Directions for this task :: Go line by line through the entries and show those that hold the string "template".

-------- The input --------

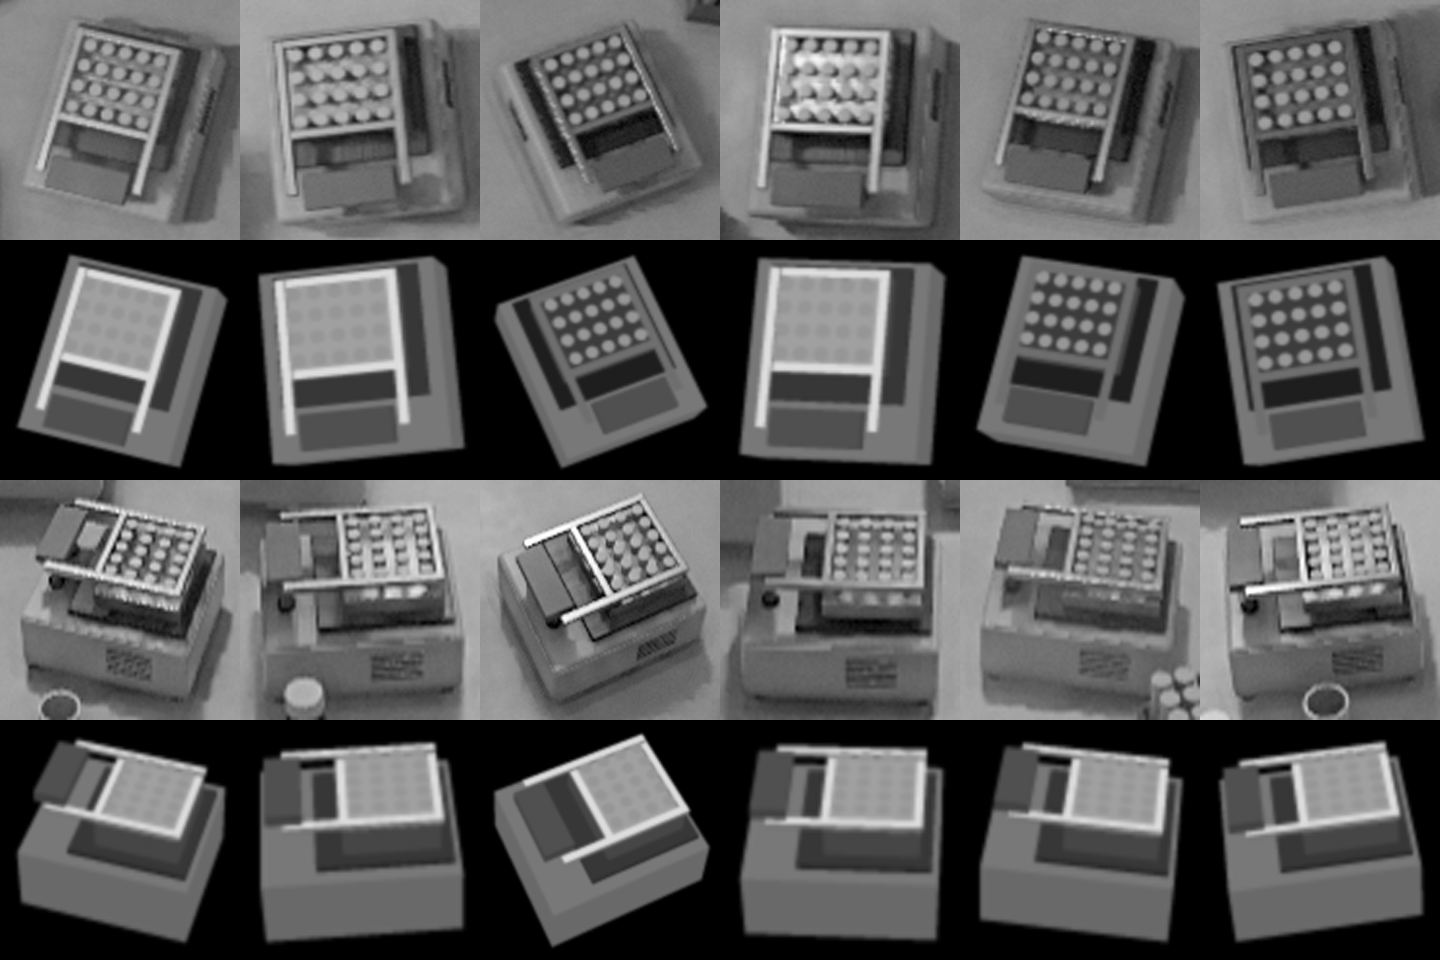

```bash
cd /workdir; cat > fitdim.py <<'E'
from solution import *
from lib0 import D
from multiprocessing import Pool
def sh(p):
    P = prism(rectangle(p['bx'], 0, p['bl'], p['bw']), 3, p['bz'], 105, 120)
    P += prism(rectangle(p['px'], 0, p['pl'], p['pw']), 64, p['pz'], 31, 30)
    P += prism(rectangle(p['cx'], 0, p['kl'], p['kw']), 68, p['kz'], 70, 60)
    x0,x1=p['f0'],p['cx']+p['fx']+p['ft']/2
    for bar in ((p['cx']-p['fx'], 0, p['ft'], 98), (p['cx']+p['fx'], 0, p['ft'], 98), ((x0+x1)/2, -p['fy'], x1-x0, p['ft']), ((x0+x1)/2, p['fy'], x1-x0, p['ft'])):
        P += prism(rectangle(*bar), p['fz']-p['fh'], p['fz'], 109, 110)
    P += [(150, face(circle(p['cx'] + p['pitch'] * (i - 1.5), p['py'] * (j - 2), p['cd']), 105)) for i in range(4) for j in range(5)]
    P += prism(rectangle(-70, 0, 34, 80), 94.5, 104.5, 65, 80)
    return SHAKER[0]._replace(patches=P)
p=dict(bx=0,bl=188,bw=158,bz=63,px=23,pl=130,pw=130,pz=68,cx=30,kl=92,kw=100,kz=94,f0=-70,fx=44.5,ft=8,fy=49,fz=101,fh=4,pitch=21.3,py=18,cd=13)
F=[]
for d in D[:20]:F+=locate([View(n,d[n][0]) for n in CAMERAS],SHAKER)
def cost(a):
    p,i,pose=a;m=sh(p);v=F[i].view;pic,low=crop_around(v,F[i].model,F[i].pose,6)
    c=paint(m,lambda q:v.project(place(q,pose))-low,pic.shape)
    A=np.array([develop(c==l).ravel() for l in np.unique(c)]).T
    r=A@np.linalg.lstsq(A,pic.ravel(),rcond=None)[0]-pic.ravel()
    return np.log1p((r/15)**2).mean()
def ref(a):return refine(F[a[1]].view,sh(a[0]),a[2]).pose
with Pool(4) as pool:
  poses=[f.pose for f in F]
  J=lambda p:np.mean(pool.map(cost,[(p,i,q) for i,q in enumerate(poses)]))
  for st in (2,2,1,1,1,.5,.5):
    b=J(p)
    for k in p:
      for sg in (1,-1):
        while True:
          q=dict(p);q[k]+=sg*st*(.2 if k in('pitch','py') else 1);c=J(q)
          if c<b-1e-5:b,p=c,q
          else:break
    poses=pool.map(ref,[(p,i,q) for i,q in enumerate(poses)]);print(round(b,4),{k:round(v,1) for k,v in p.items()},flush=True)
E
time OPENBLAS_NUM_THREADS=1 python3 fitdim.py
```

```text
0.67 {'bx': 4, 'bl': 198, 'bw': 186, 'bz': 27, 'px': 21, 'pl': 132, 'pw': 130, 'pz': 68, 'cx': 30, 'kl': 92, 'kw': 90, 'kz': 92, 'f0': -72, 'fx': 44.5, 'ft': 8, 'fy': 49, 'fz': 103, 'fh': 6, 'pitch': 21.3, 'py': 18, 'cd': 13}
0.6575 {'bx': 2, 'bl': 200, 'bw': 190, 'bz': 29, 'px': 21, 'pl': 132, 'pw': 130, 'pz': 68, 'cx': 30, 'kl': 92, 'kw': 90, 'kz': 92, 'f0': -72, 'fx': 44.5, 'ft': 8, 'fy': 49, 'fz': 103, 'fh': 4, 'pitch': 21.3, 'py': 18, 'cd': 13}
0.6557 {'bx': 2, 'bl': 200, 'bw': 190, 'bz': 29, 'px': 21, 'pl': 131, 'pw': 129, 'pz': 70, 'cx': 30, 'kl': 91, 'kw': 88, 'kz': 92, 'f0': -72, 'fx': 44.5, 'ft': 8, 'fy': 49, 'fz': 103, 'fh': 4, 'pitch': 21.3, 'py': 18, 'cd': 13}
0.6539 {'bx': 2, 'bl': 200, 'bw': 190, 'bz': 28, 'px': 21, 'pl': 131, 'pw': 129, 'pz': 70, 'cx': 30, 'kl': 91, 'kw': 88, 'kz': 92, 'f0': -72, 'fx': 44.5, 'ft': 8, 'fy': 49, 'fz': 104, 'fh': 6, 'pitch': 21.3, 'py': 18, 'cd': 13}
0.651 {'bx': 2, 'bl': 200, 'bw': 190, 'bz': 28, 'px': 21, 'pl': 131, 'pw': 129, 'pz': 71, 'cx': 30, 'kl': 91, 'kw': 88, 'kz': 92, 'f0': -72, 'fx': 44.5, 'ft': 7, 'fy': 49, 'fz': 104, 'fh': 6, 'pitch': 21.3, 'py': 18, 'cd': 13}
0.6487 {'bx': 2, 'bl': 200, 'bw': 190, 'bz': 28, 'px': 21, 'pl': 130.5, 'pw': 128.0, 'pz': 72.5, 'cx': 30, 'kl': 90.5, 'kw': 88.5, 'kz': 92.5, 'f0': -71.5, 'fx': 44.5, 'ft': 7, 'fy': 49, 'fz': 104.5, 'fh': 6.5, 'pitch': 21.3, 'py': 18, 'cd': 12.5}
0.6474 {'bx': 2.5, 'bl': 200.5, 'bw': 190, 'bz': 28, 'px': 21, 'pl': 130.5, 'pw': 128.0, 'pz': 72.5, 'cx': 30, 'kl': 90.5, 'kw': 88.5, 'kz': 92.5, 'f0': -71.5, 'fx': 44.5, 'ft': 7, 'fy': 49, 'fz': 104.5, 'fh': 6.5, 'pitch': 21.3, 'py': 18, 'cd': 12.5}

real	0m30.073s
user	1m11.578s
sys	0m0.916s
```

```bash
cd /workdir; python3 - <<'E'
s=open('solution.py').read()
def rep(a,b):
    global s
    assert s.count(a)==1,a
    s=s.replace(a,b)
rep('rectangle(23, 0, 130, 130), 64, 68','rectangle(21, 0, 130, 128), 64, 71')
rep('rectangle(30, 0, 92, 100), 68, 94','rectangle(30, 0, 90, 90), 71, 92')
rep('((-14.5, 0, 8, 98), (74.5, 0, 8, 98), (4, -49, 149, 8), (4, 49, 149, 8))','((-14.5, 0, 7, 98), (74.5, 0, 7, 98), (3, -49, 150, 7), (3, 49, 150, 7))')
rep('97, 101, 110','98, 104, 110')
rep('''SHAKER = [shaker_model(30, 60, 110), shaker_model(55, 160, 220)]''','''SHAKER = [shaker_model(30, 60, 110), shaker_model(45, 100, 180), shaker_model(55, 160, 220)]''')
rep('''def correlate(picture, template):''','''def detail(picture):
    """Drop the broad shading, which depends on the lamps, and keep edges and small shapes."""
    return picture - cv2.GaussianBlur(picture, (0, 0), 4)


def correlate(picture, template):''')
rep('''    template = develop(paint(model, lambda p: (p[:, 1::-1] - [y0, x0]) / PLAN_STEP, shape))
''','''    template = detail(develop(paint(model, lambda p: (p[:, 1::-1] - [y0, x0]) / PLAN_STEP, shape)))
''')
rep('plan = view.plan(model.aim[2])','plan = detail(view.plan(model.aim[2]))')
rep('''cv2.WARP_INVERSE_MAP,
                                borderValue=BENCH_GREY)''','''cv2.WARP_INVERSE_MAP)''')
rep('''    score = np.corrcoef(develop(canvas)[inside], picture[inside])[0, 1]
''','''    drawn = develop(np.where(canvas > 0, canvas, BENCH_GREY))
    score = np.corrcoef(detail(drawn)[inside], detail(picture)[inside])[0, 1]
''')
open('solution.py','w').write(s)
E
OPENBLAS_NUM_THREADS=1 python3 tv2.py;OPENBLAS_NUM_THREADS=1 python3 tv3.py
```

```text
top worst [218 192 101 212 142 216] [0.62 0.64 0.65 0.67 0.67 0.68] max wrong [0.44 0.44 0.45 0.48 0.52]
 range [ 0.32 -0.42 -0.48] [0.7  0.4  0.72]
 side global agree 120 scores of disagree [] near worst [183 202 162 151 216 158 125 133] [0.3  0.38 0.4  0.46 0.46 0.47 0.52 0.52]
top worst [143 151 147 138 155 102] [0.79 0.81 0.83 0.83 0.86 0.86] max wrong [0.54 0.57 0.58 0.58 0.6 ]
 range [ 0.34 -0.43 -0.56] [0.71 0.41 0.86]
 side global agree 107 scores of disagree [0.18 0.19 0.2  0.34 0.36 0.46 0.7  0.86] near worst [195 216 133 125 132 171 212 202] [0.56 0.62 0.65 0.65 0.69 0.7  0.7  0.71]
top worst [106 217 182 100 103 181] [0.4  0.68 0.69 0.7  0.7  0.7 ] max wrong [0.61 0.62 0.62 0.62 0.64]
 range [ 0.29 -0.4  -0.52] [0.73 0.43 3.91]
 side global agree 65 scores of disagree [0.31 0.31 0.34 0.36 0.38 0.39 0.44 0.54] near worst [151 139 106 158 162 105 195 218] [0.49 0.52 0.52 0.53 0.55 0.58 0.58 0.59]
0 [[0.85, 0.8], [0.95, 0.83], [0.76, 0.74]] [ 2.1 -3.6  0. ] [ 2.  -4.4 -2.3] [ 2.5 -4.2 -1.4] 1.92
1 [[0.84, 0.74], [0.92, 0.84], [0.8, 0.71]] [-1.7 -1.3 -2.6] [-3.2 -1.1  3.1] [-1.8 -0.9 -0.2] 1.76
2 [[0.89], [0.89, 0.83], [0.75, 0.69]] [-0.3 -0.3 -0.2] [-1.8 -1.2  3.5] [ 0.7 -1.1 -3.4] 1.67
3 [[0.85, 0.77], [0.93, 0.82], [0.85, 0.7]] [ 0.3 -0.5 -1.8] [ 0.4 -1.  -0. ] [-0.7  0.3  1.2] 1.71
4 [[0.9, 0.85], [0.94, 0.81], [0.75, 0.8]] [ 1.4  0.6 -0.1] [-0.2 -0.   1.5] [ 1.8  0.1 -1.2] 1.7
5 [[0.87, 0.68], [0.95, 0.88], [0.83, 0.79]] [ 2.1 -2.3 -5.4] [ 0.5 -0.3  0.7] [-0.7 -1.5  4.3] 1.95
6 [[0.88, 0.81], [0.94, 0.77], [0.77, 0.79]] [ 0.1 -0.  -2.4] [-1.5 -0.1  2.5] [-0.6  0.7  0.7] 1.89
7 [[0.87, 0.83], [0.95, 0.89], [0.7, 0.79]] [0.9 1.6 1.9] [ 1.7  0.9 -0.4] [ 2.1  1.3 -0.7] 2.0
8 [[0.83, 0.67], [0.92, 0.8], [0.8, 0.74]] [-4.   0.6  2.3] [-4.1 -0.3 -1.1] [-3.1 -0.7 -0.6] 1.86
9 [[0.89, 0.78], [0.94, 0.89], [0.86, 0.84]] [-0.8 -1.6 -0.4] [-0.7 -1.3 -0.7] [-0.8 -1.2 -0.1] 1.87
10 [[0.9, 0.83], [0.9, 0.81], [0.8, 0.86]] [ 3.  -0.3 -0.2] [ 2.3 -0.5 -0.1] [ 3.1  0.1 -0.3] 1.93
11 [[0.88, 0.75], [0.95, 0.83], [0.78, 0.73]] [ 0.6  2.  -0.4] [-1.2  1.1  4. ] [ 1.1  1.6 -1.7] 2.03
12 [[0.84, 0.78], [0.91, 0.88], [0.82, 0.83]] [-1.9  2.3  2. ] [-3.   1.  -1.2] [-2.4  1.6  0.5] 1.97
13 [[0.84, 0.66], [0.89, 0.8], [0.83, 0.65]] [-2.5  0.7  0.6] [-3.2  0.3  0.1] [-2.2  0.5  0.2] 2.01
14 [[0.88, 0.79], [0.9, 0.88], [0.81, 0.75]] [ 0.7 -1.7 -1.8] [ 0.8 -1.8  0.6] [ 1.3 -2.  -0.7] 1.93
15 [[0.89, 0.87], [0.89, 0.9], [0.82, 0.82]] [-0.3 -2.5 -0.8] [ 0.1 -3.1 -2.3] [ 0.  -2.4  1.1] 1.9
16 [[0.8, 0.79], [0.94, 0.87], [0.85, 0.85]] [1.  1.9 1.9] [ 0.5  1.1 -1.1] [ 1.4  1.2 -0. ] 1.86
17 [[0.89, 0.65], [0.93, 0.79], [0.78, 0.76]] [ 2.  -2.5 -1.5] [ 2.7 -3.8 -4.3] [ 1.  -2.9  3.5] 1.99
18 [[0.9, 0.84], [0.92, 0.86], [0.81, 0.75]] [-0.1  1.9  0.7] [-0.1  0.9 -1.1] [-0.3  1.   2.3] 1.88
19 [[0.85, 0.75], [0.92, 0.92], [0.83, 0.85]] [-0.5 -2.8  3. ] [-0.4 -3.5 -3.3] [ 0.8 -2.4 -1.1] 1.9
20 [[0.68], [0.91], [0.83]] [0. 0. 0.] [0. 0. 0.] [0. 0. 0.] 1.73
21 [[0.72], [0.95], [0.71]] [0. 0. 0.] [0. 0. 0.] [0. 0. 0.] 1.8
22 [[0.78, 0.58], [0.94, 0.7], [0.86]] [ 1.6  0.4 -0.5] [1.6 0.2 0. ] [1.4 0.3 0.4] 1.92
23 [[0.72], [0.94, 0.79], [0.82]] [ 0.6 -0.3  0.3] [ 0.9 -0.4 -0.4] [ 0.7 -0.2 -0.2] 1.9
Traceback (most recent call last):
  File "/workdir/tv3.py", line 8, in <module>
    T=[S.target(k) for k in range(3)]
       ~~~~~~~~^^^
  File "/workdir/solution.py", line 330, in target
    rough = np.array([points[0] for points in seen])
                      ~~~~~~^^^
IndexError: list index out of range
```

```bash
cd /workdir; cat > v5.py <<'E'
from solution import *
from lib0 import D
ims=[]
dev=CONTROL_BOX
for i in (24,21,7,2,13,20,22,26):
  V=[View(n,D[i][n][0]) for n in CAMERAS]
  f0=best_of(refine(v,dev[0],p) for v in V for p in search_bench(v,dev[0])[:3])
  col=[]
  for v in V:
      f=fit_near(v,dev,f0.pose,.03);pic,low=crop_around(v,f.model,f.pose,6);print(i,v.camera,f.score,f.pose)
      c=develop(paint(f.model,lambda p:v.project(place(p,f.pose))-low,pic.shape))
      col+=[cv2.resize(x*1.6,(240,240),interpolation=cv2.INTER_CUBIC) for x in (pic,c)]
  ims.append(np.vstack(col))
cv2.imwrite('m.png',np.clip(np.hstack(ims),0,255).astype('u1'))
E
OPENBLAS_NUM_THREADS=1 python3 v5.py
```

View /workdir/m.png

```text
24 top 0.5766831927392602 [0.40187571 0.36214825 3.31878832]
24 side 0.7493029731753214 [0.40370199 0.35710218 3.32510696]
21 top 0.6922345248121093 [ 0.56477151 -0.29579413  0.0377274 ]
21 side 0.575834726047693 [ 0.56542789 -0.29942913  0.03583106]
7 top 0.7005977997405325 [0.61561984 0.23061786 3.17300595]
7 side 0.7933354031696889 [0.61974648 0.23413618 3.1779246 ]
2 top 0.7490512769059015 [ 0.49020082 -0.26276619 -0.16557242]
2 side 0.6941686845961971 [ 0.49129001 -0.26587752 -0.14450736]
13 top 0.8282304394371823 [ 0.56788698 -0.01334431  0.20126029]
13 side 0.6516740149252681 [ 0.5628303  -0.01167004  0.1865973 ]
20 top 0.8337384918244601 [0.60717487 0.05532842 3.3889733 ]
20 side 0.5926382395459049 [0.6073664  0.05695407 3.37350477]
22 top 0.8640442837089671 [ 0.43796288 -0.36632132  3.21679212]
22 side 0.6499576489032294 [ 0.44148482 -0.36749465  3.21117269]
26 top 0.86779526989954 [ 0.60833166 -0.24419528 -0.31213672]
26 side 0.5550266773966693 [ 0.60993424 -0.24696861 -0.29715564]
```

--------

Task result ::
rep('''def correlate(picture, template):''','''def detail(picture):
def correlate(picture, template):''')
rep('''    template = develop(paint(model, lambda p: (p[:, 1::-1] - [y0, x0]) / PLAN_STEP, shape))
''','''    template = detail(develop(paint(model, lambda p: (p[:, 1::-1] - [y0, x0]) / PLAN_STEP, shape)))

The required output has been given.